This is a series of lores found in the game

Azilmote, Rogue Scholar, by Jons Jhonass

Part I

"He may have grew up in parts unknown, yet he lived his life in fame abound. Azilmote, the Rogue Scholar, was not a scholar at all. He lived with the notion that adults were too serious. And so he lived as a children, even when old. Pranks were pranked and jokes were joked, but Azilmote was often the most elderly of all."

Part II

"When he aged all took it that the man was serious. Azilmote played his pranks and often nobody would suspect him. Azilmote's antics were open for all to see and yet no one would see him. He would allow the pranks but none but him would take the blame. Though blame diverted, no one would take it."

Part III

"The lyrical prose of Azilmote is often misleading. He was in fact a very serious scholar who took his work seriously. He became this 'rogue scholar' when he became delighted in showing off his own profound sense of humor. He was quoted as the people of the Empire would take themselves far more serious than is required. The children of the Empire were often amused when this old man would pull the same tricks they themselves would pull. The parents themselves, however, were not amused."

Part IV

"Azilmote's antics would eventually cause great problems for him.
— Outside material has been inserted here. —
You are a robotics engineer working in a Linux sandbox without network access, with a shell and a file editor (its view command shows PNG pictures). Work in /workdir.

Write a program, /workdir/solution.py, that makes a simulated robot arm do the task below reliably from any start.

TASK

When it came known that he was the perpetrator for many pranks, his position as an Imperial Scholar would be in danger. The seriousness he disliked would come as an opponent. The unamused parents and workers would soon see this man not as an authority figure but a child in an old body. When told this, Azilmote thanked them for the compliment and declined to continue his career himself."

Part V

"It was after the old man was gone that his presence was missed. Even a few of the academics that were sour with him eventually agreed that the work was more enjoyable in his tenure. Azilmote died of old age a year or two after he left. His wife thanked the academics for their kind words. He was buried on a beautiful day in his hometown of Far West. It is said that dreams of mischief comes to those in Far West now and then."